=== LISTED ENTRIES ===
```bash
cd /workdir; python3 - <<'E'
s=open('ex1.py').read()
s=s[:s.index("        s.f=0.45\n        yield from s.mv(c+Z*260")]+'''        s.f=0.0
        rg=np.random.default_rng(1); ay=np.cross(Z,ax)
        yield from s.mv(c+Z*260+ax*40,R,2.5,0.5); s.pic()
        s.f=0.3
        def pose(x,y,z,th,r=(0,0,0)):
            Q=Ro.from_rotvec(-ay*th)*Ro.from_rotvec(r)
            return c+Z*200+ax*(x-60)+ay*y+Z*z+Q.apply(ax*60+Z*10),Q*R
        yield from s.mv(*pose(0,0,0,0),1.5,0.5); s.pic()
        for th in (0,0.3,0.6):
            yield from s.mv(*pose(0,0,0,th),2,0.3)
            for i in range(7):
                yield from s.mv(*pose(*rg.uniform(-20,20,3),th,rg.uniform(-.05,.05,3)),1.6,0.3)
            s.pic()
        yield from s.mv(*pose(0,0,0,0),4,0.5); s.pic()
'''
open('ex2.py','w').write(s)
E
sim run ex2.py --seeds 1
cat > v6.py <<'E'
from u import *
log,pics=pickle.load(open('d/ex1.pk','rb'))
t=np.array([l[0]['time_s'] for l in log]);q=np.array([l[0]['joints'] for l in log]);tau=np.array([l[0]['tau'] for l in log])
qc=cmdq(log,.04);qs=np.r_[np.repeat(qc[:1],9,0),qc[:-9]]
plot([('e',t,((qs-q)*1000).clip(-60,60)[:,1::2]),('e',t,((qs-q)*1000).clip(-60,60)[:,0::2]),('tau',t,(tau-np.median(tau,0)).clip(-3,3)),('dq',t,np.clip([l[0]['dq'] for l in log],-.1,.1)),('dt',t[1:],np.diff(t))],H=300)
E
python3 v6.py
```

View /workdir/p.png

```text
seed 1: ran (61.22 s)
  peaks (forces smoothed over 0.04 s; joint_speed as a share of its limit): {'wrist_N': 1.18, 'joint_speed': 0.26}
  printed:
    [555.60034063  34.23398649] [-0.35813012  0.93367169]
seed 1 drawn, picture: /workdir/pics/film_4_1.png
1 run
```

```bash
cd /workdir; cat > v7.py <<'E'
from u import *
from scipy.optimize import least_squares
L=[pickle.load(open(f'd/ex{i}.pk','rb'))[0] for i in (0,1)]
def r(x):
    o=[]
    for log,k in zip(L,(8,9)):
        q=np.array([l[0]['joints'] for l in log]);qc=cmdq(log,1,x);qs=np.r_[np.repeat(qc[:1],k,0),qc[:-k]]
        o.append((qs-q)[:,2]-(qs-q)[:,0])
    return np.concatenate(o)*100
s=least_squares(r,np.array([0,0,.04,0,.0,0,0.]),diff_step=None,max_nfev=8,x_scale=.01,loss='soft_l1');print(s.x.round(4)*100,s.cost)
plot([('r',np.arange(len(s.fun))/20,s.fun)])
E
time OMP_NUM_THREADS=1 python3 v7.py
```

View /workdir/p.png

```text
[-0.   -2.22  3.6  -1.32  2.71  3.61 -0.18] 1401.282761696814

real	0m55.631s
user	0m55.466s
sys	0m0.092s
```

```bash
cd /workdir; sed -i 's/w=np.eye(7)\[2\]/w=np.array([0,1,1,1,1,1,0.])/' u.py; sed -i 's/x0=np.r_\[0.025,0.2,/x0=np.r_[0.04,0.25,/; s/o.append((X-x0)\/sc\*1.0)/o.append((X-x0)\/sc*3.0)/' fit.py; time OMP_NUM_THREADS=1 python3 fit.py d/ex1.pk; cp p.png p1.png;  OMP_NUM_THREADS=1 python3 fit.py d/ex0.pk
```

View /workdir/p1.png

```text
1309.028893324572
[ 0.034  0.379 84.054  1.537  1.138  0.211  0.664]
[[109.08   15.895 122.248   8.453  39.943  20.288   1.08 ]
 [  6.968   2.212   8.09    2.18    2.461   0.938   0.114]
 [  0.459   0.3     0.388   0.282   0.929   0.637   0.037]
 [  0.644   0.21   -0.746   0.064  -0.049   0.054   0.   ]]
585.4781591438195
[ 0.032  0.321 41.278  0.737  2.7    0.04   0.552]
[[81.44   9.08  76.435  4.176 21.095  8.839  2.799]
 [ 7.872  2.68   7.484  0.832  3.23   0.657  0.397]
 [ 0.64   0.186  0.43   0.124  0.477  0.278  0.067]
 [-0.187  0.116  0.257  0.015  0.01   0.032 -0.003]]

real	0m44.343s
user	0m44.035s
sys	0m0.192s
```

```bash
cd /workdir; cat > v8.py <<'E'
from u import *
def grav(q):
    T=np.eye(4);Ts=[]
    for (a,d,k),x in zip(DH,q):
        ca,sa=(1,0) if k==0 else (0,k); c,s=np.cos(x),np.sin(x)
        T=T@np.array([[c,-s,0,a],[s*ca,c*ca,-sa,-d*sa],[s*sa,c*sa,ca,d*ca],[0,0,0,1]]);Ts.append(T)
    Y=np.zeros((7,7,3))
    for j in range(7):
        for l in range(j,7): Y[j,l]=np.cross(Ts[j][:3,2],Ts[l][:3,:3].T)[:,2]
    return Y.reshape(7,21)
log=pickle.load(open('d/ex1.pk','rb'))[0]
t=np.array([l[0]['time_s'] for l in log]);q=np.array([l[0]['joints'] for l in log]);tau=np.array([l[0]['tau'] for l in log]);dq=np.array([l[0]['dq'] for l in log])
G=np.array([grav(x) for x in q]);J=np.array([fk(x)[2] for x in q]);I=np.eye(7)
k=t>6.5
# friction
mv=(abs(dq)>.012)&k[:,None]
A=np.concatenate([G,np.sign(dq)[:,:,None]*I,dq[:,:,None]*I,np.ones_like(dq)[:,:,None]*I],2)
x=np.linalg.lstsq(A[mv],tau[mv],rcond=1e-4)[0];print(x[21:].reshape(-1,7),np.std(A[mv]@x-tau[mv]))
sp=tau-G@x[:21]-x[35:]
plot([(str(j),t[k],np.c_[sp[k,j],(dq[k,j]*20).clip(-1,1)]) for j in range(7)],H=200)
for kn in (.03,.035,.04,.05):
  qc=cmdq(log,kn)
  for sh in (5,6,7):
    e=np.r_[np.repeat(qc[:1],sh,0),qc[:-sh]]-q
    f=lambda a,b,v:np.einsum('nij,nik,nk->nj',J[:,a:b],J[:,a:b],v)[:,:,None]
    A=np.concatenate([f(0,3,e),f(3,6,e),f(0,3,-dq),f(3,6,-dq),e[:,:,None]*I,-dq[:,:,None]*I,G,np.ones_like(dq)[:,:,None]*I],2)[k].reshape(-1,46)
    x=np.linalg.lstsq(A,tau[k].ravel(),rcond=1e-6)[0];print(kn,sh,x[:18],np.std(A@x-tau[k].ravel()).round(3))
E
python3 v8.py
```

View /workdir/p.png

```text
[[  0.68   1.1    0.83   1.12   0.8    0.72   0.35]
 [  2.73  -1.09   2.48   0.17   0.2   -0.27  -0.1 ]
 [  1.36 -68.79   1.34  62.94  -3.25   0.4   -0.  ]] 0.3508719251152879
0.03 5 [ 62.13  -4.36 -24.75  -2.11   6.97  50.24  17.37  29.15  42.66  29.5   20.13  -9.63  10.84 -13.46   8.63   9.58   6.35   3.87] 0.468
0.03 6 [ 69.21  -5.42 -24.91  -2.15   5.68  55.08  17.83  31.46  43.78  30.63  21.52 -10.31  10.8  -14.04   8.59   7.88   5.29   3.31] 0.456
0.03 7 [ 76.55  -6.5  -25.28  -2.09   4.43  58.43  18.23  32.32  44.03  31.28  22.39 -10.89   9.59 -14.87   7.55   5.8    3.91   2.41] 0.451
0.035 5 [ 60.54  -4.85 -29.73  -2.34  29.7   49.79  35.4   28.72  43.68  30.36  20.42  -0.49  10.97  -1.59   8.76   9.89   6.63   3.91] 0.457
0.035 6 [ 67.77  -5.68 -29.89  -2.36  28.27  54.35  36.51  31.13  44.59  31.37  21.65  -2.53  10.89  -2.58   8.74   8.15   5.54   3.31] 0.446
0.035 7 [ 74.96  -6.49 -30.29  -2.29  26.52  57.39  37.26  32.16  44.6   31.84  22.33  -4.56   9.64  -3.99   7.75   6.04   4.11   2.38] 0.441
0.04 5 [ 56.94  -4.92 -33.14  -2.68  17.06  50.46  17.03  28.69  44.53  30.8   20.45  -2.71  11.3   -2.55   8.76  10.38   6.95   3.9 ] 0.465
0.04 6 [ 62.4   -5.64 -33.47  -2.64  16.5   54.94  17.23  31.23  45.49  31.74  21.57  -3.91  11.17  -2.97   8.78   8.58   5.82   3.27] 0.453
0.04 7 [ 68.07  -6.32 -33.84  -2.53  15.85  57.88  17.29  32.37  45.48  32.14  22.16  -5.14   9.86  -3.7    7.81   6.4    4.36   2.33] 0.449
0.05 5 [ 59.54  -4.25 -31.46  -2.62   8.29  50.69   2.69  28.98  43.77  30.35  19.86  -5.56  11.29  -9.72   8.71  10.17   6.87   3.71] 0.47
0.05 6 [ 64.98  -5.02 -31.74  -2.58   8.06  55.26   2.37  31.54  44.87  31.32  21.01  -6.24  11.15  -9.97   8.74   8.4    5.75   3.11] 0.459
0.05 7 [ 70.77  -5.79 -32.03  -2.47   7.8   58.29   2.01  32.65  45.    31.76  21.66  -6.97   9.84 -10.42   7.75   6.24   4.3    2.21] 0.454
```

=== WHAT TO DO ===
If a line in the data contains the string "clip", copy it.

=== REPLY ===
plot([('e',t,((qs-q)*1000).clip(-60,60)[:,1::2]),('e',t,((qs-q)*1000).clip(-60,60)[:,0::2]),('tau',t,(tau-np.median(tau,0)).clip(-3,3)),('dq',t,np.clip([l[0]['dq'] for l in log],-.1,.1)),('dt',t[1:],np.diff(t))],H=300)
plot([(str(j),t[k],np.c_[sp[k,j],(dq[k,j]*20).clip(-1,1)]) for j in range(7)],H=200)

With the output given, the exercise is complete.